Chapter 6 - Coding with streams

Buffering vs Streaming - How buffering works with data

Almost all the asynchronous APIs that we've seen so far in this book work using buffer mode. For an input operation, buffer mode causes all the data coming from a resource to be collected into a buffer until the operation is completed; it is then passed back to the caller as one single blob of data.

Buffering vs Streaming - How Streaming works with data

• streams allow us to process the data as soon as it arrives from the resource.

• what are the differences between these two approaches? Purely from an efficiency perspective, streams can be more efficient in terms of both space (memory usage) and time (computation clock time).

• Node.js streams have another important advantage: composability.

Spatial efficiency (Difference between streams and buffers)

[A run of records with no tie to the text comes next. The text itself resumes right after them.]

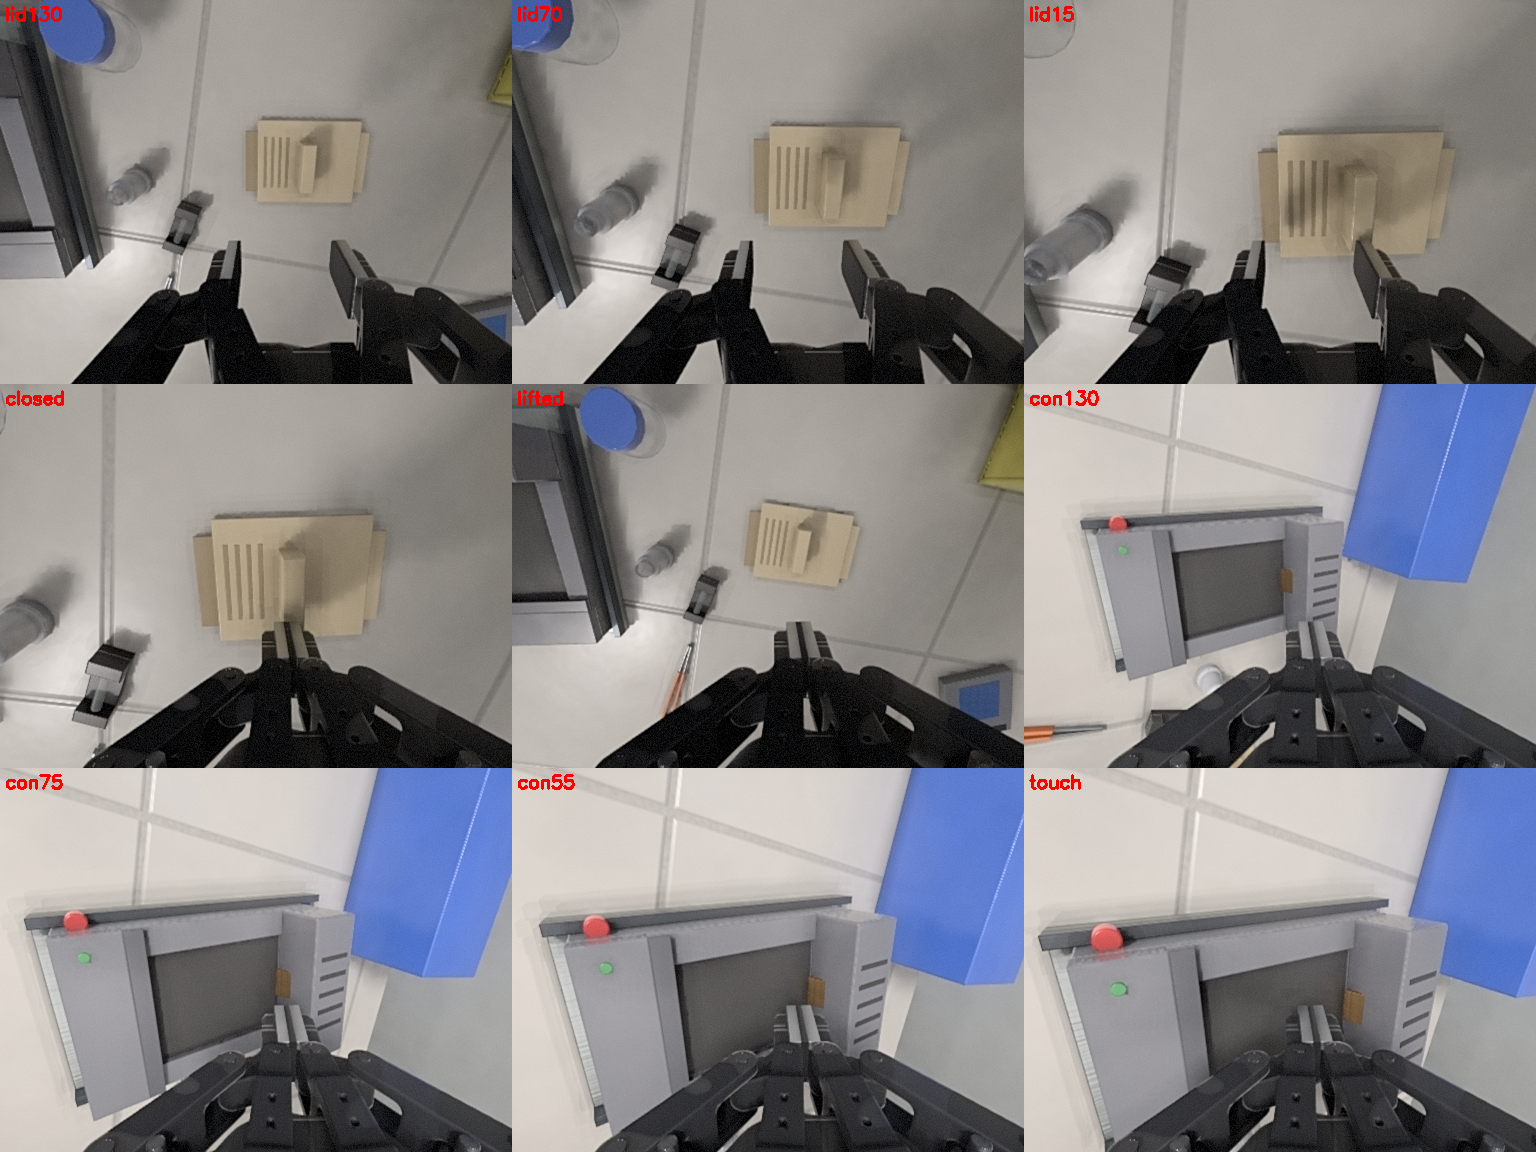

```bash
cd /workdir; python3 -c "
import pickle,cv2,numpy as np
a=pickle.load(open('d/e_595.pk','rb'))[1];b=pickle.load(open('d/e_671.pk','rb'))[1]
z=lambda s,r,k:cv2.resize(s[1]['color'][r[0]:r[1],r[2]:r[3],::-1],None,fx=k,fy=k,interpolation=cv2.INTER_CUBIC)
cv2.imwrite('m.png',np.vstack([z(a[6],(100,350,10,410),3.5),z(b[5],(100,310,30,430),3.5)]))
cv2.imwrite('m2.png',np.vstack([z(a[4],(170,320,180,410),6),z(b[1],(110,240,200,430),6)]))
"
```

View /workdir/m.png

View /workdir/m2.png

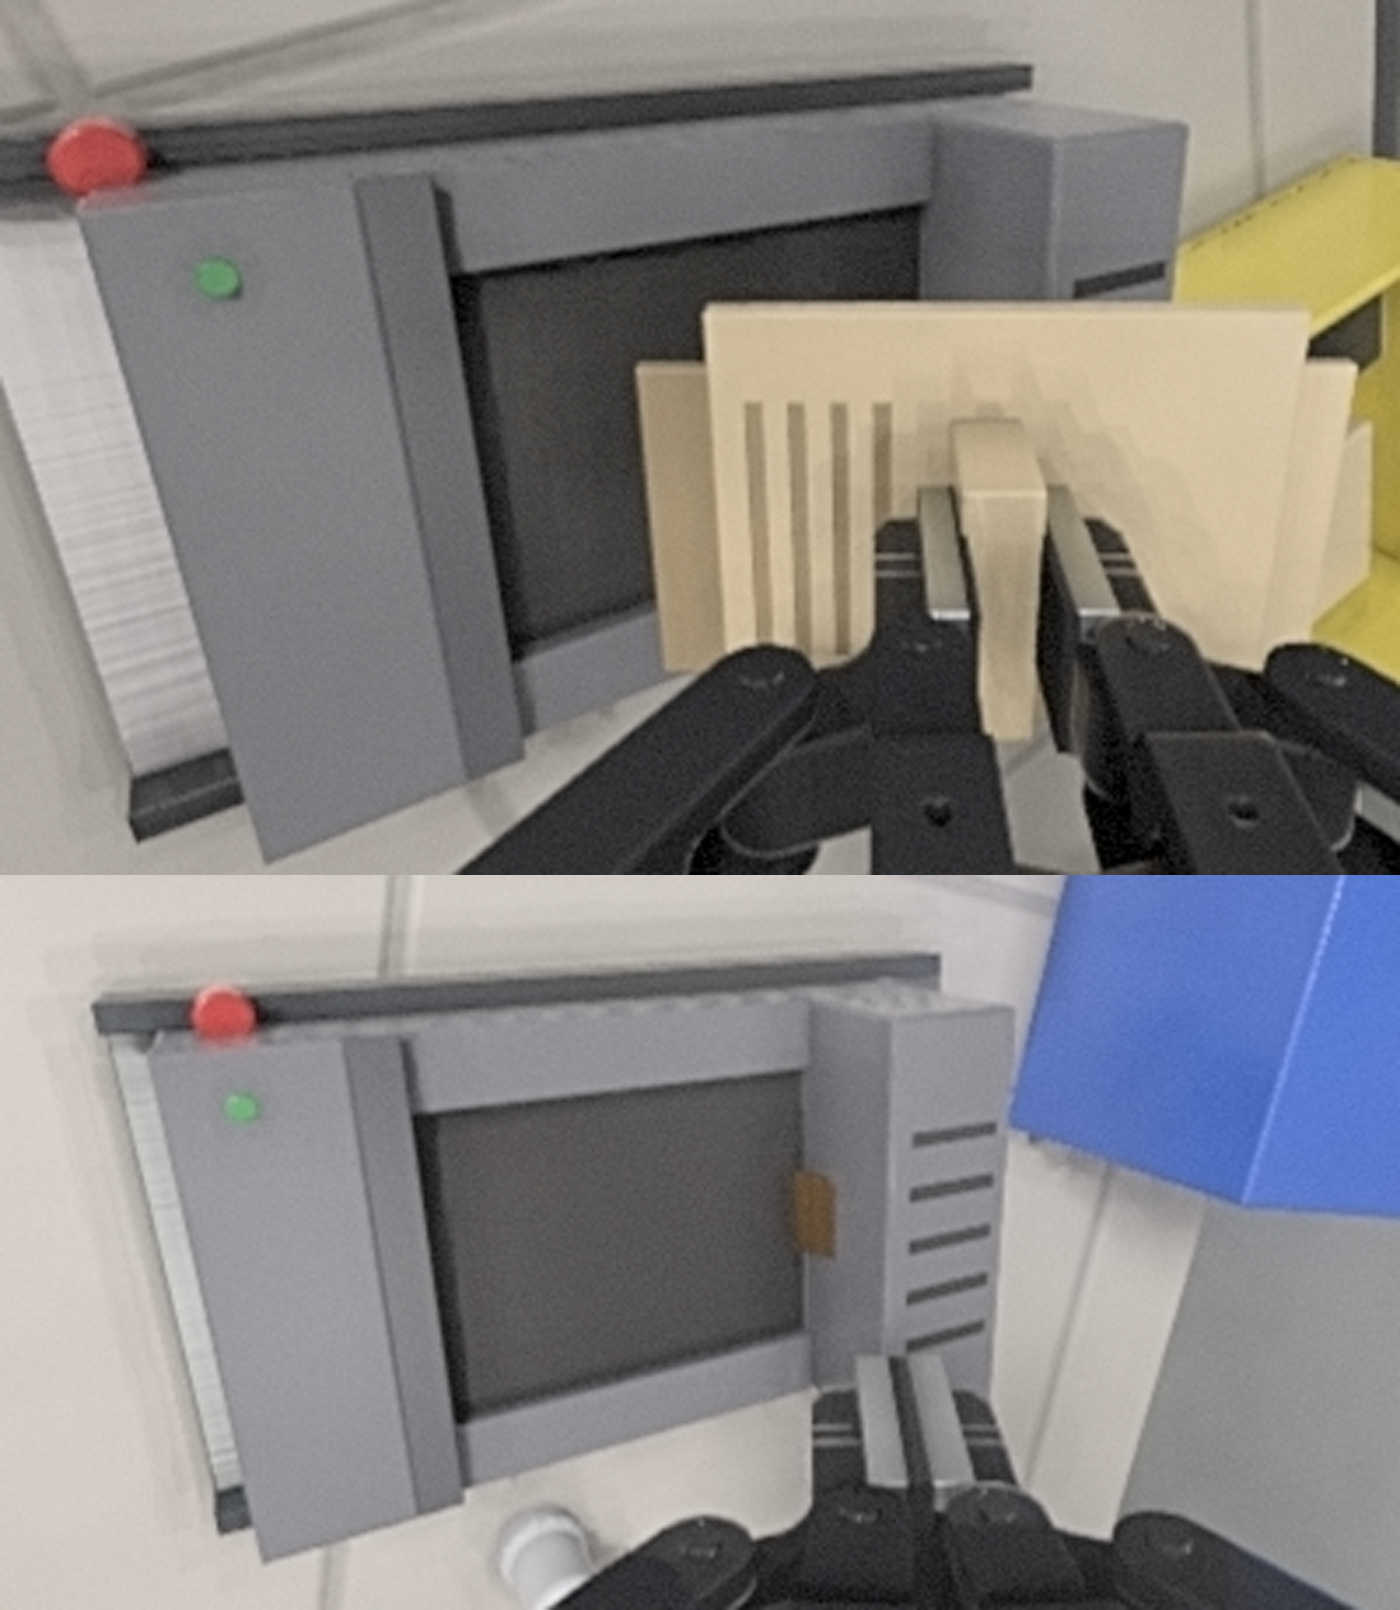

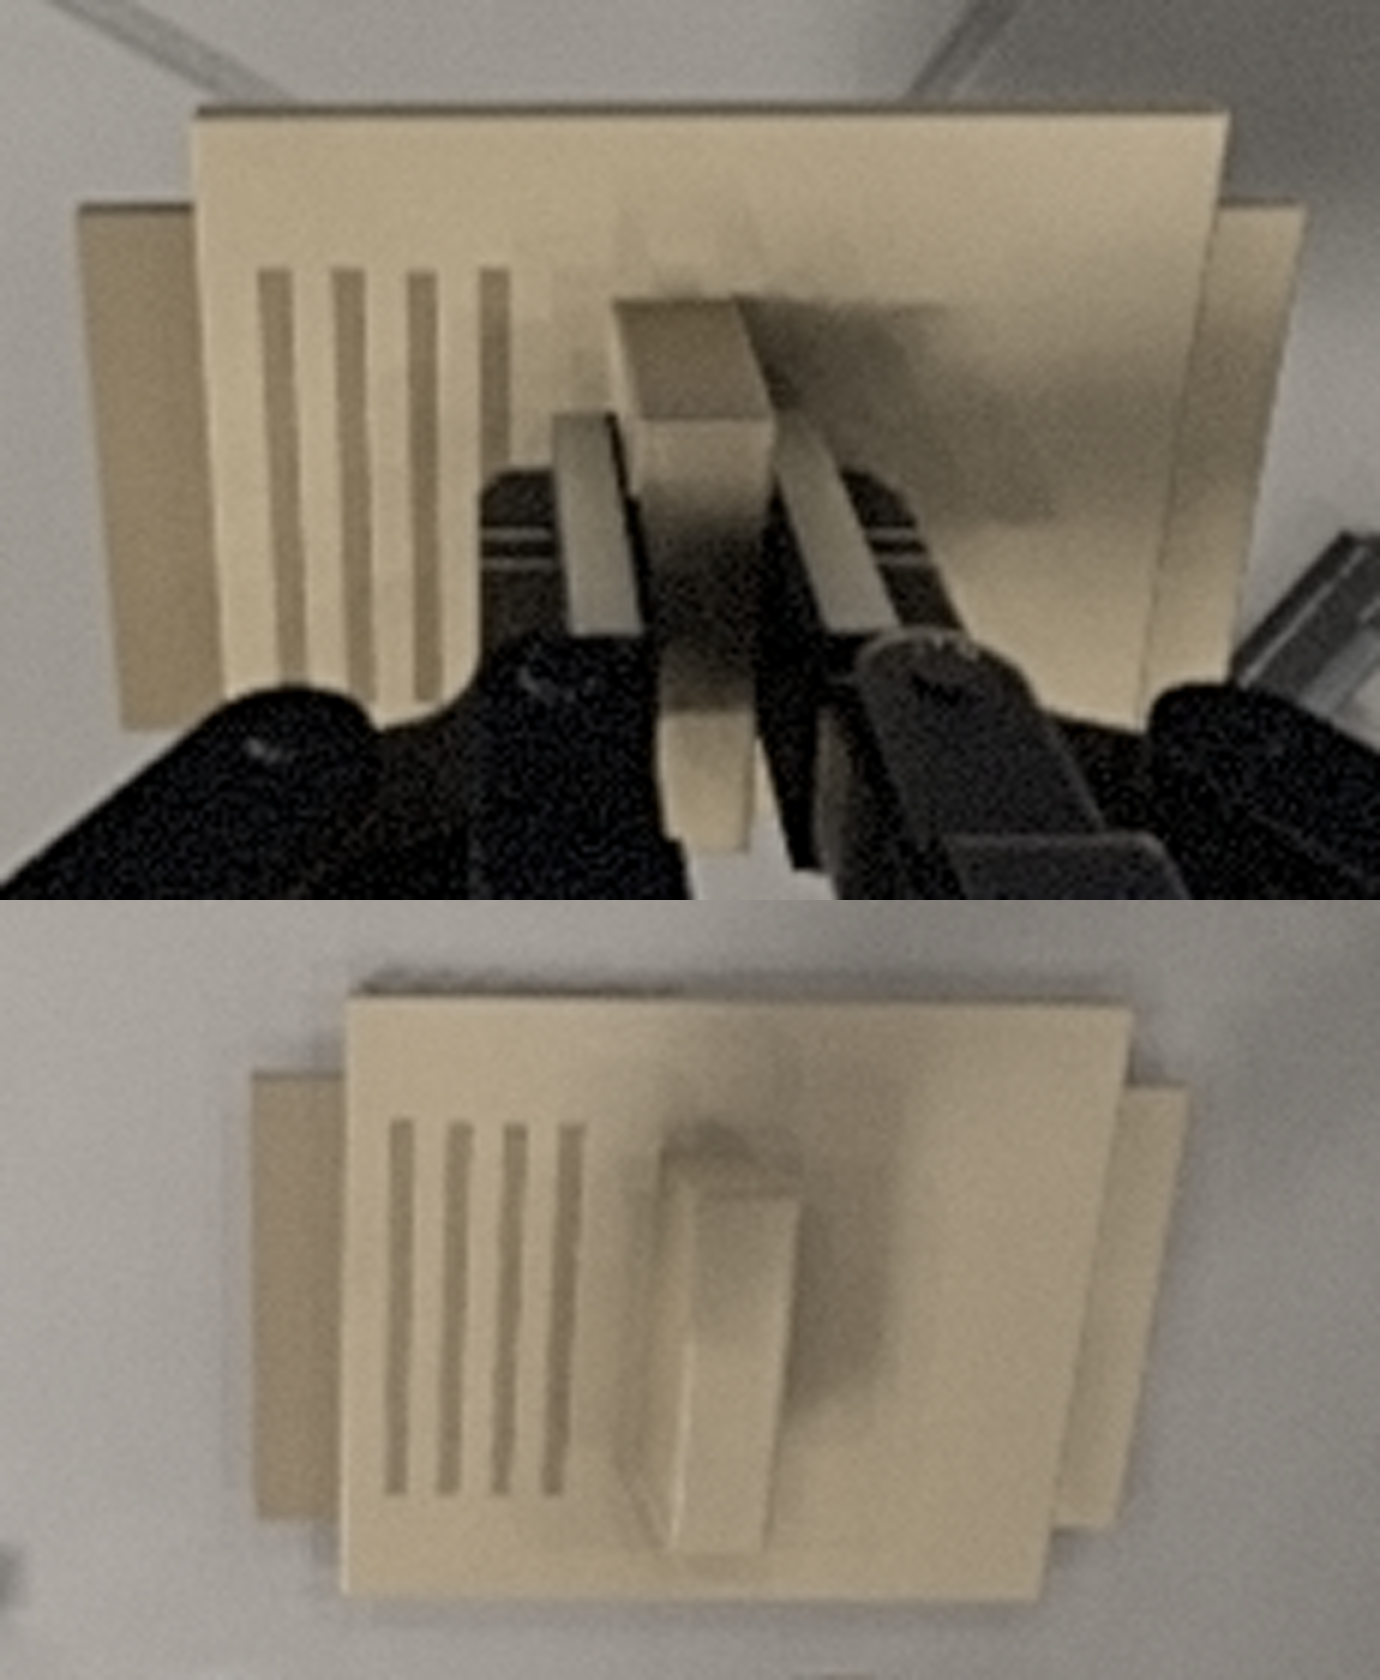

first of all, streams allow us to do things that would not be possible by buffering data and processing it all at once. For example, consider the case in which we have to read a very big file, let's say, in the order of hundreds of megabytes or even gigabytes. Clearly, using an API that returns a big buffer when the file is completely read is not a good idea. Imagine reading a few of these big files concurrently; our application would easily run out of memory. Besides that, buffers in V8 are limited in size. You cannot allocate more than a few gigabytes of data, so we may hit a wall way before running out of physical memory.

Example - Gzipping using a buffered API

Exampe - Gzipping using streams

Time efficiency (how buffers and streams differ at time efficiency)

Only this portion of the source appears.